Apart from the wide range of ³¹P chemical shifts, the 100 % natural abundance of the ³¹P nucleus and its high sensitivity, which is only approximately 15 times less than that of the proton nucleus, make ³¹P NMR experiments a reliable analytical tool to determine amounts on the order of micromoles, or lower, depending on the available instrumentation. These properties of the ³¹P nucleus should be contrasted with the low natural abundance (1.1%) and sensitivity of the ¹³C nucleus, which in addition is characterized by long relaxation times. Therefore, ³¹P NMR spectroscopy can be considered an alternative methodology to ¹H and ¹³C NMR in cases where severe overlap is observed in ¹H NMR spectra or quantitative ¹³C NMR experiments require lengthy accumulations and long relaxation delays to achieve a satisfactory signal-to-noise ratio (see below).
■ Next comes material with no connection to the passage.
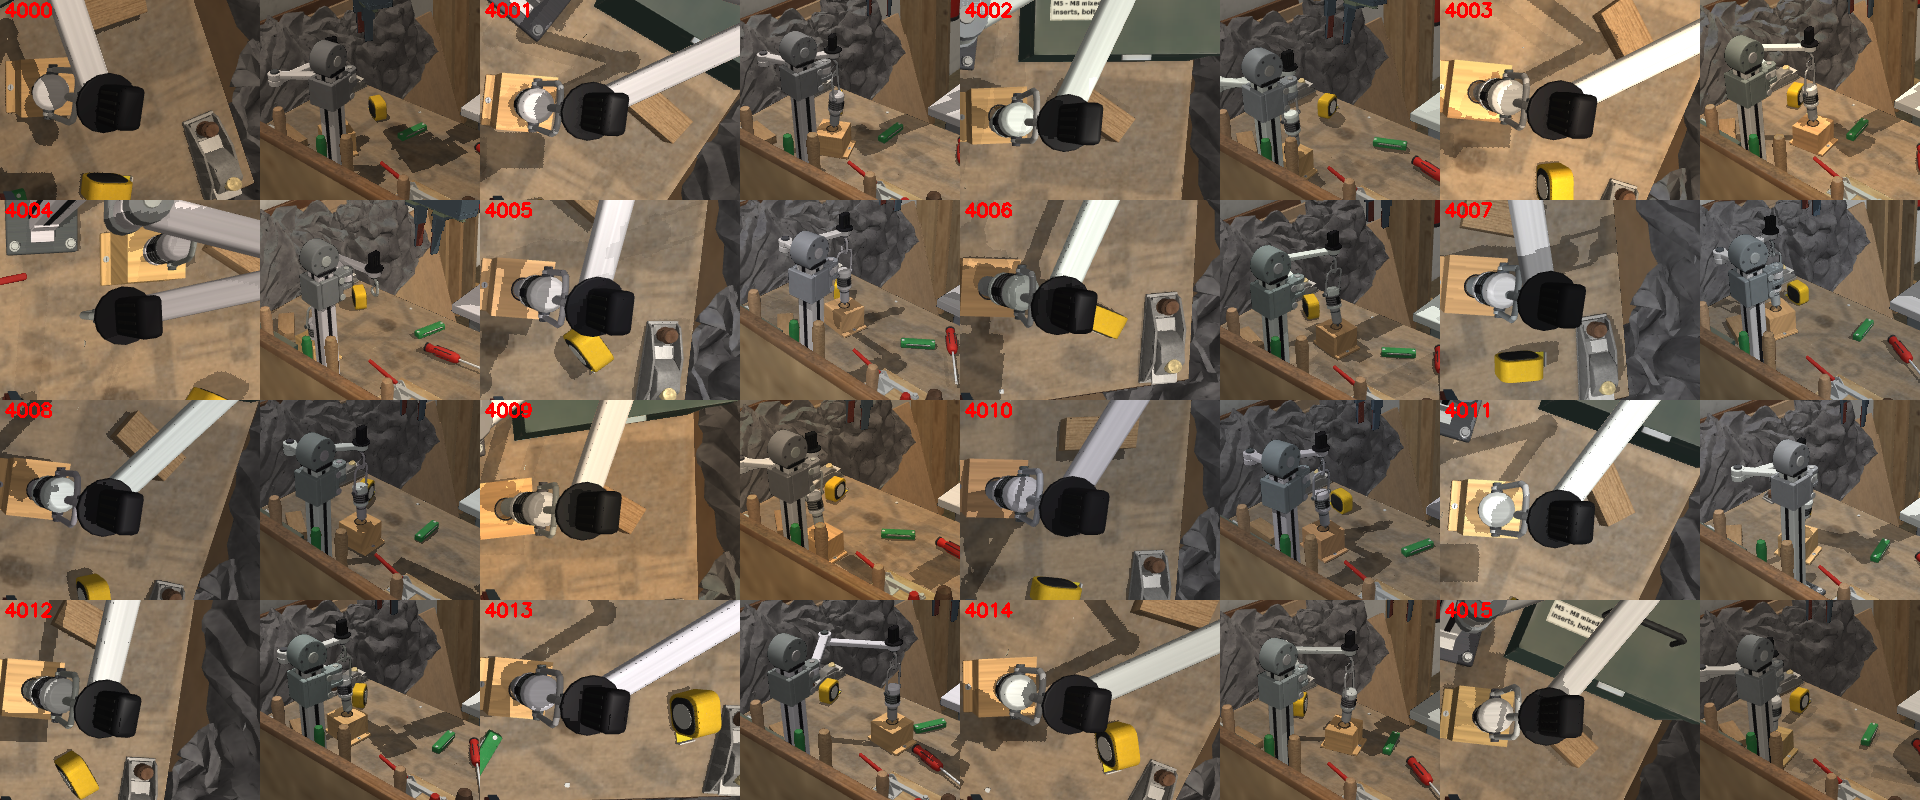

Since no constituent of olive oil (besides phospholipids) contains phosphorus nuclei, detection of minor components bearing hydroxyl or carboxyl groups, such as diacylglycerols and phenolic compounds, has been accomplished with prior replacement of the labile hydrogens of functional groups of olive oil constituents with the reagent 2-chloro-4,4,5,5-tetramethyldioxaphospholane (labeled 1), according to the reaction scheme shown in Fig. 11.1, and the use of ³¹P chemical shifts of the phosphitylated compounds (labeled 2) to identify the labile centers (Spyros and Dais 2000). Compound 1 reacts rapidly (approximately 15 min) and quantitatively under mild conditions (within the NMR tube) with hydroxyl groups. As an example, Fig. 11.2 shows the 202.2 MHz ³¹P NMR spectrum of a phosphitylated olive oil sample in a region where the signals of diacylglycerol isomers, total free sterols, and free fatty acids appear. The signal at 145.15 belongs to the internal standard cyclohexanol used for quantitative purposes.

Fig. 11.1

Reaction of hydroxyl and carboxyl groups of olive oil constituents with phosphorus reagent 2-chloro-4,4,5,5-tetramethyldioxaphospholane (1)

Fig. 11.2

202.2 MHz ³¹P NMR spectrum of virgin olive oil. The region where the phosphitylated total sterols, diacylglycerols, and free fatty acids resonate is illustrated. The phosphitylated cyclohexanol is used as internal standard. 1,2-DAD 1, 2- diacyglycerols, 1,3-DAG 1, 3-diacylglycerols (Source: Vigli et al. (2003), with permission of American Chemical Society)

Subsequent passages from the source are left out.